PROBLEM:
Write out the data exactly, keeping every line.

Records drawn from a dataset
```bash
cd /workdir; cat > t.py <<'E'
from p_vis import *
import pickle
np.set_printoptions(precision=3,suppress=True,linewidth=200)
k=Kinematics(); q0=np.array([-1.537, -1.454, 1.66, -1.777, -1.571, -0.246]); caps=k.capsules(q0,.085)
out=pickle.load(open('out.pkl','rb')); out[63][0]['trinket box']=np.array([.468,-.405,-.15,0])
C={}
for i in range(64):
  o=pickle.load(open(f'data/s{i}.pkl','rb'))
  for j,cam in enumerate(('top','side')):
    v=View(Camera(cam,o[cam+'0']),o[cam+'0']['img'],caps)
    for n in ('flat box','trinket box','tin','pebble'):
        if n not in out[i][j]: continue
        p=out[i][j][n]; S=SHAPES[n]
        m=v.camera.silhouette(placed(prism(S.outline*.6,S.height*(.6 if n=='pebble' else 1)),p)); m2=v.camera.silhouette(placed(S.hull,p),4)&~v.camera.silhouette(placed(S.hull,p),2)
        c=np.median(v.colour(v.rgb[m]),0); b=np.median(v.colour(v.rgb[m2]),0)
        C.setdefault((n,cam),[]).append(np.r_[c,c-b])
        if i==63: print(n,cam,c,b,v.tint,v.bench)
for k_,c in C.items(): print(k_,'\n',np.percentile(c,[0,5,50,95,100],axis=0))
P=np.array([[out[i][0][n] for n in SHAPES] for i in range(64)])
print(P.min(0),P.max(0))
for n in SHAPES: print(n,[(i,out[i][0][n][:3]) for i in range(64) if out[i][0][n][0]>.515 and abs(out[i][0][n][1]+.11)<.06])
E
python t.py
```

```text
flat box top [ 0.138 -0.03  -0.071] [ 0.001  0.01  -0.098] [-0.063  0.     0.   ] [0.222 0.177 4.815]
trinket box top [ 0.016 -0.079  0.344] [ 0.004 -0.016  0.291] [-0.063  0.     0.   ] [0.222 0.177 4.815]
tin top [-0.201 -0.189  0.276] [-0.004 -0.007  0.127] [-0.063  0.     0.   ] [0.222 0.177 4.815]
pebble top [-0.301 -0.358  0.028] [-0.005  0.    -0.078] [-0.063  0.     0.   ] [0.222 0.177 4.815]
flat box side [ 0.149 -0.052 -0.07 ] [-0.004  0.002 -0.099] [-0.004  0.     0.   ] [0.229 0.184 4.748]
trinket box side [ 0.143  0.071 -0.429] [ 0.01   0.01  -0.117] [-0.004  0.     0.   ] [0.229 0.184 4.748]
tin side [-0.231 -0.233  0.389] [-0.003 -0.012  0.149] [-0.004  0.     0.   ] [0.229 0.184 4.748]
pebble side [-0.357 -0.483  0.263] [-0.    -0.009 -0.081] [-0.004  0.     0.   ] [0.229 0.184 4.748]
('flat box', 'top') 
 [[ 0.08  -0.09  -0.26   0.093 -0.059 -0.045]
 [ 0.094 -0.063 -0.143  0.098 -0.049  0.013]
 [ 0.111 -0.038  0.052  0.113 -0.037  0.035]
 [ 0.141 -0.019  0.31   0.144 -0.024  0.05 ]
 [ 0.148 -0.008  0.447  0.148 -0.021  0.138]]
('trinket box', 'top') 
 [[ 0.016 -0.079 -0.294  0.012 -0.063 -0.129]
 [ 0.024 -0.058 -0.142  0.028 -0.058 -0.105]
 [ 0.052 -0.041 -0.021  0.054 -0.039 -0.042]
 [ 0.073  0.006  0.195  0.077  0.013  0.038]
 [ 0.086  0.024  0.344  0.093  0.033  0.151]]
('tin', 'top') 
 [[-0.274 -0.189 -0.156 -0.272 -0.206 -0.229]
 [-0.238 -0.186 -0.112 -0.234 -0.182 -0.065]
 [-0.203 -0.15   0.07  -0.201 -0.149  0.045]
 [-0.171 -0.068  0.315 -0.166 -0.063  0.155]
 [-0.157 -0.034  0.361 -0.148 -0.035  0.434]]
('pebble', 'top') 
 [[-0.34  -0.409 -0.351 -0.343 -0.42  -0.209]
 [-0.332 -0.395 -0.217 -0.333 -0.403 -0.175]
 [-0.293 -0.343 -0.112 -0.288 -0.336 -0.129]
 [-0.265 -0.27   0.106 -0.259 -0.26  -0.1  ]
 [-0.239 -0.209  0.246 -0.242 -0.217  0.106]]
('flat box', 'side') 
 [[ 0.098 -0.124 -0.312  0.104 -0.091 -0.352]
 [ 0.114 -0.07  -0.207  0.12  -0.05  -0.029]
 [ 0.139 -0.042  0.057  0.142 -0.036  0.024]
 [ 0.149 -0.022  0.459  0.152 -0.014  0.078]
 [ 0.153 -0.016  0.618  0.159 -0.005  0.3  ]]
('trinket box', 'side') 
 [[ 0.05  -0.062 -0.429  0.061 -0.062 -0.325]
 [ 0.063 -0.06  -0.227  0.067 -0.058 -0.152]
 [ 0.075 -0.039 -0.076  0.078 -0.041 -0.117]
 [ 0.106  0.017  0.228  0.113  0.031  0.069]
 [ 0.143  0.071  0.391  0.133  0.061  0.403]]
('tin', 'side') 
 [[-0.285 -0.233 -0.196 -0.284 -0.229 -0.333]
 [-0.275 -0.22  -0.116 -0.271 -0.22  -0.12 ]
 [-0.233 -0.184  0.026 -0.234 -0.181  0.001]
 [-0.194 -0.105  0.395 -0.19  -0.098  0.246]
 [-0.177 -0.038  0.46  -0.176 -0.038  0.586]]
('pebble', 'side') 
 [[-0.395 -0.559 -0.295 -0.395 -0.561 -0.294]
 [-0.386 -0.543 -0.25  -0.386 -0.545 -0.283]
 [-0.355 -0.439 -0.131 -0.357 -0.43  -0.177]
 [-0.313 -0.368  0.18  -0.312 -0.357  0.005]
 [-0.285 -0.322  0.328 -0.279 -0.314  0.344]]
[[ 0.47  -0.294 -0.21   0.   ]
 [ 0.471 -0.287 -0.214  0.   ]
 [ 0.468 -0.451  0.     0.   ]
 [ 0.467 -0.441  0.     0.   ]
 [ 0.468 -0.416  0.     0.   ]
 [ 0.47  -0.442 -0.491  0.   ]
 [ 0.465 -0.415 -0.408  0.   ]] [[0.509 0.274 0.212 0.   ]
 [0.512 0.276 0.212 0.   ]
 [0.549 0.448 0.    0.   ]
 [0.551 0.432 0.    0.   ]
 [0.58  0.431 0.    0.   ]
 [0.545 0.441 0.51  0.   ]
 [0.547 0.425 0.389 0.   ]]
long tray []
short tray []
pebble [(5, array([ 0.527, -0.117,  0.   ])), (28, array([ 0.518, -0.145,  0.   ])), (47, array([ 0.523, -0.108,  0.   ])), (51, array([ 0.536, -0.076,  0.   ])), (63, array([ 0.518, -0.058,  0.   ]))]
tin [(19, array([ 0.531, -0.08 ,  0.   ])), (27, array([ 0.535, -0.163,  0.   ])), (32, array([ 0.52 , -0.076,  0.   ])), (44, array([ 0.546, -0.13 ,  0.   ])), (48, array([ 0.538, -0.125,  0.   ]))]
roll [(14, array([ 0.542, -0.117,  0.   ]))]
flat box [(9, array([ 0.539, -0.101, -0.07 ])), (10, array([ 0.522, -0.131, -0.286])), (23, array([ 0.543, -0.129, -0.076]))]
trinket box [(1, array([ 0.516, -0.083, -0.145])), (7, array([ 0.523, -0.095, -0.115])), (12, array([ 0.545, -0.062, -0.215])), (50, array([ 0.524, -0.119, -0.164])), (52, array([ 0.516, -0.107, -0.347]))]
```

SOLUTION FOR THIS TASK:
```bash
cd /workdir; cat > t.py <<'E'
from p_vis import *
import pickle
np.set_printoptions(precision=3,suppress=True,linewidth=200)
k=Kinematics(); q0=np.array([-1.537, -1.454, 1.66, -1.777, -1.571, -0.246]); caps=k.capsules(q0,.085)
out=pickle.load(open('out.pkl','rb')); out[63][0]['trinket box']=np.array([.468,-.405,-.15,0])
C={}
for i in range(64):
  o=pickle.load(open(f'data/s{i}.pkl','rb'))
  for j,cam in enumerate(('top','side')):
    v=View(Camera(cam,o[cam+'0']),o[cam+'0']['img'],caps)
    for n in ('flat box','trinket box','tin','pebble'):
        if n not in out[i][j]: continue
        p=out[i][j][n]; S=SHAPES[n]
        m=v.camera.silhouette(placed(prism(S.outline*.6,S.height*(.6 if n=='pebble' else 1)),p)); m2=v.camera.silhouette(placed(S.hull,p),4)&~v.camera.silhouette(placed(S.hull,p),2)
        c=np.median(v.colour(v.rgb[m]),0); b=np.median(v.colour(v.rgb[m2]),0)
        C.setdefault((n,cam),[]).append(np.r_[c,c-b])
        if i==63: print(n,cam,c,b,v.tint,v.bench)
for k_,c in C.items(): print(k_,'\n',np.percentile(c,[0,5,50,95,100],axis=0))
P=np.array([[out[i][0][n] for n in SHAPES] for i in range(64)])
print(P.min(0),P.max(0))
for n in SHAPES: print(n,[(i,out[i][0][n][:3]) for i in range(64) if out[i][0][n][0]>.515 and abs(out[i][0][n][1]+.11)<.06])
E
python t.py
```

```text
flat box top [ 0.138 -0.03  -0.071] [ 0.001  0.01  -0.098] [-0.063  0.     0.   ] [0.222 0.177 4.815]
trinket box top [ 0.016 -0.079  0.344] [ 0.004 -0.016  0.291] [-0.063  0.     0.   ] [0.222 0.177 4.815]
tin top [-0.201 -0.189  0.276] [-0.004 -0.007  0.127] [-0.063  0.     0.   ] [0.222 0.177 4.815]
pebble top [-0.301 -0.358  0.028] [-0.005  0.    -0.078] [-0.063  0.     0.   ] [0.222 0.177 4.815]
flat box side [ 0.149 -0.052 -0.07 ] [-0.004  0.002 -0.099] [-0.004  0.     0.   ] [0.229 0.184 4.748]
trinket box side [ 0.143  0.071 -0.429] [ 0.01   0.01  -0.117] [-0.004  0.     0.   ] [0.229 0.184 4.748]
tin side [-0.231 -0.233  0.389] [-0.003 -0.012  0.149] [-0.004  0.     0.   ] [0.229 0.184 4.748]
pebble side [-0.357 -0.483  0.263] [-0.    -0.009 -0.081] [-0.004  0.     0.   ] [0.229 0.184 4.748]
('flat box', 'top') 
 [[ 0.08  -0.09  -0.26   0.093 -0.059 -0.045]
 [ 0.094 -0.063 -0.143  0.098 -0.049  0.013]
 [ 0.111 -0.038  0.052  0.113 -0.037  0.035]
 [ 0.141 -0.019  0.31   0.144 -0.024  0.05 ]
 [ 0.148 -0.008  0.447  0.148 -0.021  0.138]]
('trinket box', 'top') 
 [[ 0.016 -0.079 -0.294  0.012 -0.063 -0.129]
 [ 0.024 -0.058 -0.142  0.028 -0.058 -0.105]
 [ 0.052 -0.041 -0.021  0.054 -0.039 -0.042]
 [ 0.073  0.006  0.195  0.077  0.013  0.038]
 [ 0.086  0.024  0.344  0.093  0.033  0.151]]
('tin', 'top') 
 [[-0.274 -0.189 -0.156 -0.272 -0.206 -0.229]
 [-0.238 -0.186 -0.112 -0.234 -0.182 -0.065]
 [-0.203 -0.15   0.07  -0.201 -0.149  0.045]
 [-0.171 -0.068  0.315 -0.166 -0.063  0.155]
 [-0.157 -0.034  0.361 -0.148 -0.035  0.434]]
('pebble', 'top') 
 [[-0.34  -0.409 -0.351 -0.343 -0.42  -0.209]
 [-0.332 -0.395 -0.217 -0.333 -0.403 -0.175]
 [-0.293 -0.343 -0.112 -0.288 -0.336 -0.129]
 [-0.265 -0.27   0.106 -0.259 -0.26  -0.1  ]
 [-0.239 -0.209  0.246 -0.242 -0.217  0.106]]
('flat box', 'side') 
 [[ 0.098 -0.124 -0.312  0.104 -0.091 -0.352]
 [ 0.114 -0.07  -0.207  0.12  -0.05  -0.029]
 [ 0.139 -0.042  0.057  0.142 -0.036  0.024]
 [ 0.149 -0.022  0.459  0.152 -0.014  0.078]
 [ 0.153 -0.016  0.618  0.159 -0.005  0.3  ]]
('trinket box', 'side') 
 [[ 0.05  -0.062 -0.429  0.061 -0.062 -0.325]
 [ 0.063 -0.06  -0.227  0.067 -0.058 -0.152]
 [ 0.075 -0.039 -0.076  0.078 -0.041 -0.117]
 [ 0.106  0.017  0.228  0.113  0.031  0.069]
 [ 0.143  0.071  0.391  0.133  0.061  0.403]]
('tin', 'side') 
 [[-0.285 -0.233 -0.196 -0.284 -0.229 -0.333]
 [-0.275 -0.22  -0.116 -0.271 -0.22  -0.12 ]
 [-0.233 -0.184  0.026 -0.234 -0.181  0.001]
 [-0.194 -0.105  0.395 -0.19  -0.098  0.246]
 [-0.177 -0.038  0.46  -0.176 -0.038  0.586]]
('pebble', 'side') 
 [[-0.395 -0.559 -0.295 -0.395 -0.561 -0.294]
 [-0.386 -0.543 -0.25  -0.386 -0.545 -0.283]
 [-0.355 -0.439 -0.131 -0.357 -0.43  -0.177]
 [-0.313 -0.368  0.18  -0.312 -0.357  0.005]
 [-0.285 -0.322  0.328 -0.279 -0.314  0.344]]
[[ 0.47  -0.294 -0.21   0.   ]
 [ 0.471 -0.287 -0.214  0.   ]
 [ 0.468 -0.451  0.     0.   ]
 [ 0.467 -0.441  0.     0.   ]
 [ 0.468 -0.416  0.     0.   ]
 [ 0.47  -0.442 -0.491  0.   ]
 [ 0.465 -0.415 -0.408  0.   ]] [[0.509 0.274 0.212 0.   ]
 [0.512 0.276 0.212 0.   ]
 [0.549 0.448 0.    0.   ]
 [0.551 0.432 0.    0.   ]
 [0.58  0.431 0.    0.   ]
 [0.545 0.441 0.51  0.   ]
 [0.547 0.425 0.389 0.   ]]
long tray []
short tray []
pebble [(5, array([ 0.527, -0.117,  0.   ])), (28, array([ 0.518, -0.145,  0.   ])), (47, array([ 0.523, -0.108,  0.   ])), (51, array([ 0.536, -0.076,  0.   ])), (63, array([ 0.518, -0.058,  0.   ]))]
tin [(19, array([ 0.531, -0.08 ,  0.   ])), (27, array([ 0.535, -0.163,  0.   ])), (32, array([ 0.52 , -0.076,  0.   ])), (44, array([ 0.546, -0.13 ,  0.   ])), (48, array([ 0.538, -0.125,  0.   ]))]
roll [(14, array([ 0.542, -0.117,  0.   ]))]
flat box [(9, array([ 0.539, -0.101, -0.07 ])), (10, array([ 0.522, -0.131, -0.286])), (23, array([ 0.543, -0.129, -0.076]))]
trinket box [(1, array([ 0.516, -0.083, -0.145])), (7, array([ 0.523, -0.095, -0.115])), (12, array([ 0.545, -0.062, -0.215])), (50, array([ 0.524, -0.119, -0.164])), (52, array([ 0.516, -0.107, -0.347]))]
```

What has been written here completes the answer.